The Securities and Exchange Board of India (SEBI) will soon come up with further circulars on specific investment strategies that the 'New Asset Class' or 'Specialized Investment Fund' (SIF) can offer to its clients, said people in the know.
These strategies, among others, would include the ones mentioned in the consultation paper like inverse ETF and long-short ones, the people added.
“We need to also finalise on what exposure to derivatives it will have. Once the strategies are out, the mutual fund industry can decide what strategies to adopt,” said a person with direct knowledge of the matter.
Also read: Explainer | Specialised investment fund: How this new asset class will work and help investors
This assumes significance as the PMS and AIF industry players are waiting further clarity on the granular details related to the structure of the product in order to decide if they really want to opt for a mutual license to offer the product.
Last year when SEBI mooted the idea of SIF via a consultation paper there was much chatter amongst the PMS and AIF players. It was, however, because they felt left out as the regulator only wanted to allow mutual funds to offer the product. However, the final regulations, which came out in December, made it clear that PMSes and AIFs can offer SIF but only after obtaining a mutual fund licence.
Incidentally, PMS and AIF players are no more gung-ho about offering the product as they believe that the rules are unclear in terms of the investment strategies and approach.
As a result, aside from the tax advantages that mutual funds provide, which will also apply to the SIF, there appears to be no significant benefits for PMS and AIF managers to work towards obtaining a mutual fund licence, AIF and PMs players told Moneycontrol.
The uncertainty rises from the initial consultation paper, which suggested that strategies such as long-short, inverse ETFs, and derivatives could be employed by mutual funds that will eventually be offered by SIFs. However, the circular lacks clarity on whether these strategies can be applied to the new asset class.
Sushant Bhansali, chief executive officer of Ambit Asset Management said that the final regulations for SIF have reduced flexibility in equity portfolio concentration by lowering the maximum investment in a single company to 10 percent of the portfolio.

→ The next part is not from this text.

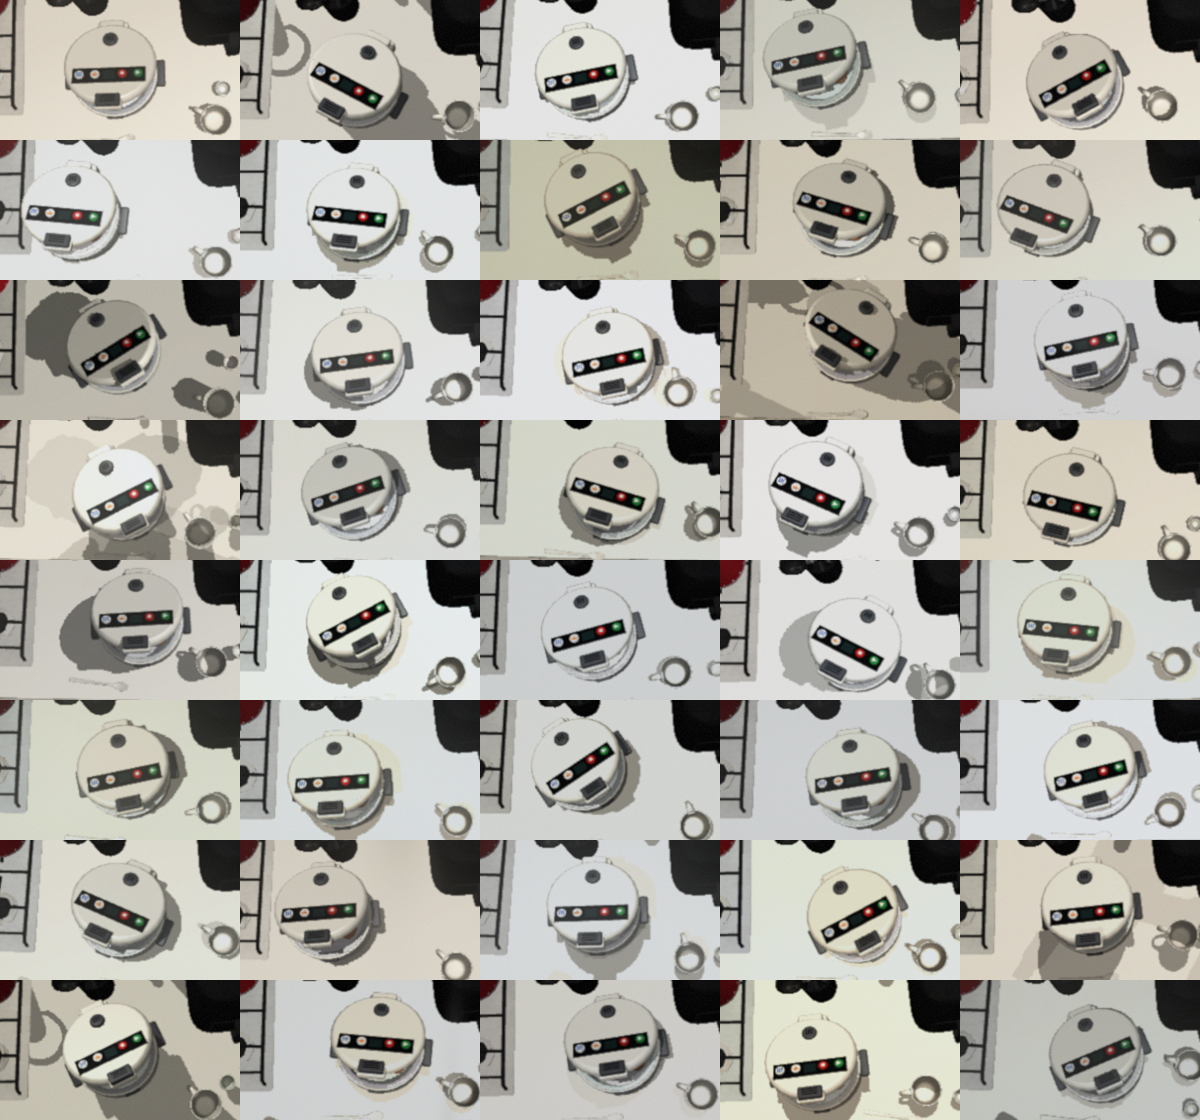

This change, he explained, while better from a risk management perspective for investors is likely to impact alpha generation.
As per the new regulations, no strategy under the SIF can invest more than 10 percent of its NAV in the equity shares of a single company. Earlier the consultation paper had said a SIF can invest 15 percent of its NAV in equity shares of a single company.
The SEBI board, in December last year, approved the concept of SIF with a minimum ticket size of Rs 10 lakh. SIFs were introduced as a product between a mutual fund and a PMS and can offer higher risk and flexible products as compared to mutual funds.
The body for PMS, Association of Portfolio Managers (APMI) has sent a formal recommendation to the market regulator after the final regulations were out for SIF, sources said.
“SIFs by nature require a high trust structure and PMSes inherently do not have the level of trust like a mutual fund. So instead of completely making the segment inaccessible to the PMS players, the regulator can increase the threshold in terms of regulations for PMS players,” an APMI official said.
Sources further said that after the consultation paper was out, the body for AIFs, Indian Venture and Alternate Capital Association (IVCA) had sent suggestions to the capital market watchdog saying that a separate licence should be given to Category III AIF managers to operate the SIF. However, the regulator turned down this demand saying it was more comfortable operating the SIF under a mutual fund umbrella.
The tax advantage
The SIF would be taxed lower as compared to Category III AIFs as the products would be launched by mutual funds, which enjoy the benefits of a pass-through status – the income is taxed in the hands of the investor and the fund does not have to pay any tax.
In the case of an equity mutual fund, the investor will have to pay a tax on the capital gains, which is 12.5 percent for long-term and 20 percent for short-term. In the case of a Category 3 AIF, however, the tax is paid at the fund level, which could be as high as nearly 40 percent.